A Growing Taste for Meat and Dairy
Even so, in key staples such as wheat and rice, China is still self-sufficient. It is also the world’s biggest producer of vegetables, pork, and chicken and a major exporter of a host of other foods. But the change in middle class consumption habits has been so swift that farmers must produce more soybeans and corn for animal feed—or import what they can’t grow.
China can produce 15 million tons of soybeans a year, but demand is so high that it must import four times that amount from the U.S. and Brazil. By 2015, it could be importing 80 million tons a year, while corn imports could reach 20 million tons.
Pressure on China’s agricultural sector is so severe that unless it rethinks its water usage patterns, food supply chains, and waste disposal systems, and undertakes a massive greening of its industrial landscape, it risks social dislocation that could undo much of its economic progress.

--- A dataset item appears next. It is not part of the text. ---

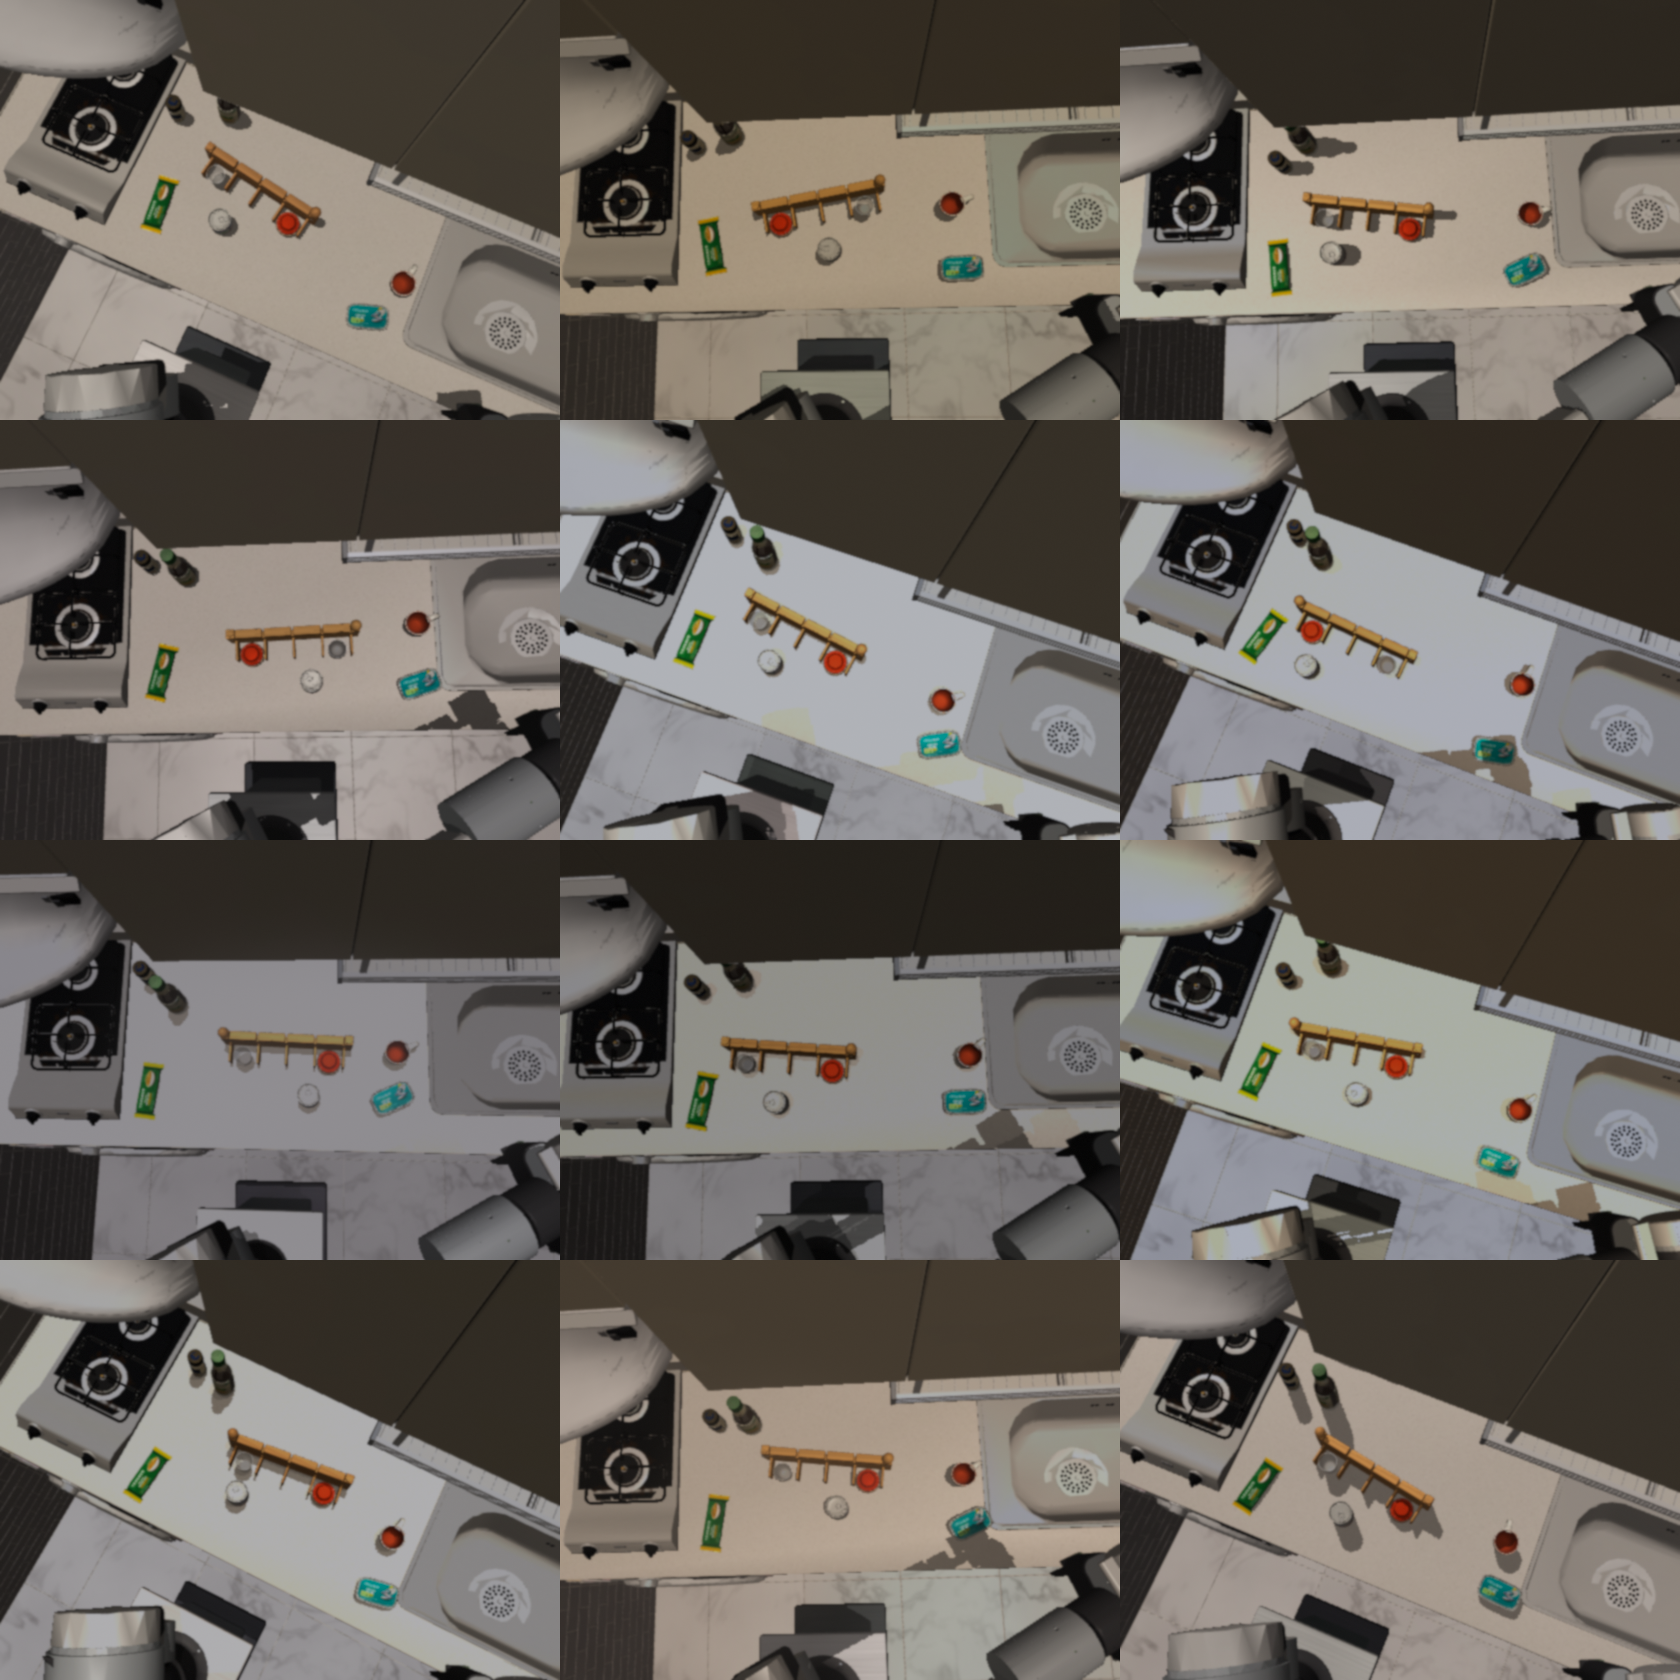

Food price inflation in the big cities could trigger unrest. Severe income disparity is already regarded as the biggest likely global risk over the next decade, by China experts contributing to the World Economic Forum’s Global Risks 2013. They identify the other top four risks as water supply crises, greenhouse gas emissions, entrenched corruption, and mismanagement of population aging.
Lessons From Japan
With the right policies, China has the chance to fix both its food security and its environment. For example, more city dwellers should be encouraged to adopt urban farming, where rooftops become vegetable gardens.
China’s often-tense relationship with Japan makes it a reluctant imitator of its more advanced neighbor, but in the 1990s, after decades of massive post-war industrialization, Japan showed how a heavily polluted landscape could be re-greened. Big cities such as Tokyo, Osaka, and Yokohama led the way in cleaning up their air and waterways. It is a model China could well follow.
Along with the conservation mantra of “reduce, reuse, recycle,” China’s ability to withstand its coming food and water shocks ultimately will depend on another “R”—reform—and three “I”s—innovation, investment, and infrastructure.
Xi Jinping must lead the reform effort to address corruption and criminal behavior in the food supply chain while stepping up the level of innovation in making food safer and its production more water-efficient. His team must facilitate long-range investment in domestic and overseas food assets, and must spend even more money on infrastructure to upgrade food and water distribution and waste disposal systems.